Issue du vote incertaine
Il reste à voir si les réticences exprimées par de nombreux sénateurs seront suffisantes pour que ceux-ci votent contre la motion débattue.
Chose certaine, la facilitatrice du Groupe des sénateurs indépendants Raymonde Saint-Germain a signalé, durant son tour de parole, qu’elle estime que les pouvoirs de la Loi sur les mesures d’urgence sont encore nécessaires.
La leader du Groupe des sénateurs progressistes, Jane Cordy, a aussi indiqué qu’elle appuiera la motion.
«Les sénateurs indépendants ne partagent pas leur intention de vote (entre eux)et ne font pas de réunions de caucus. (…) Notre vote nous appartient totalement», a rappelé Julie Miville-Dechêne.

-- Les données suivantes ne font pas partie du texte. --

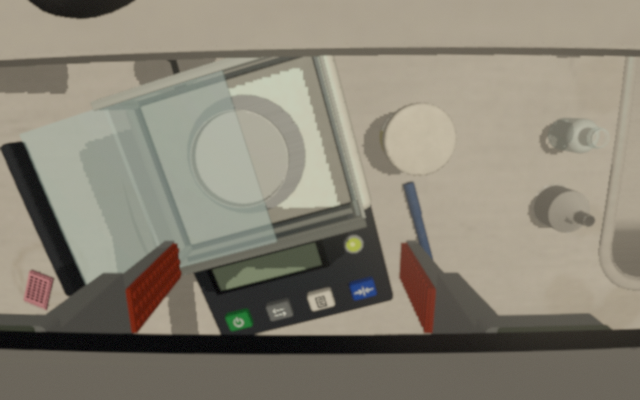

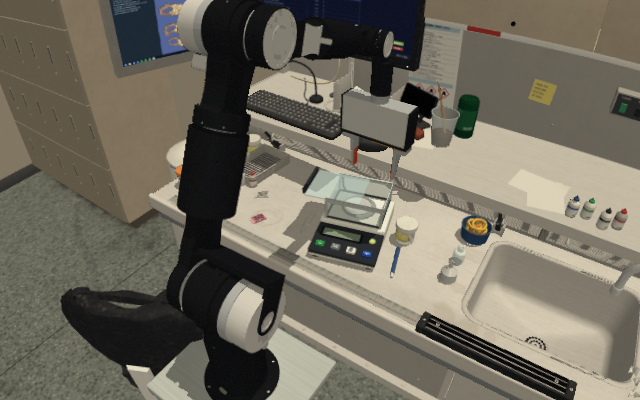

Les sénateurs conservateurs, pour leur part, n’ont pas mâché leurs mots à l’égard du gouvernement.
«Il est incapable de démontrer qu’il est impossible de faire face adéquatement à cette situation en utilisant le régime des autres lois du Canada. Puis, il ne parvient pas à établir que cette crise ait échappé à la capacité et au pouvoir d’intervention des provinces», a notamment lancé le sénateur Claude Carignan.
Le leader de l’opposition au Sénat, Don Plett, est quant à lui revenu sur le fait que les dispositions de la loi peuvent être appliquées partout au pays.
«Quand le premier ministre a invoqué la (loi), il a prétendu que (son recours) serait géographiquement ciblé. Et (…) le secrétaire parlementaire du ministre de la Justice a confirmé que la législation s’appliquait dans l’entièreté du Canada», a affirmé le sénateur du Manitoba.
Sur ce sujet, le sénateur Gold a répliqué que les pouvoirs extraordinaires ne pouvaient être utilisés par les forces policières seulement lorsque nécessaires. «Tout le pays est à risque d’événements (tels que ceux) qui ont donné lieu aux blocages sur les ponts ainsi qu’à l’occupation et au siège à Ottawa.»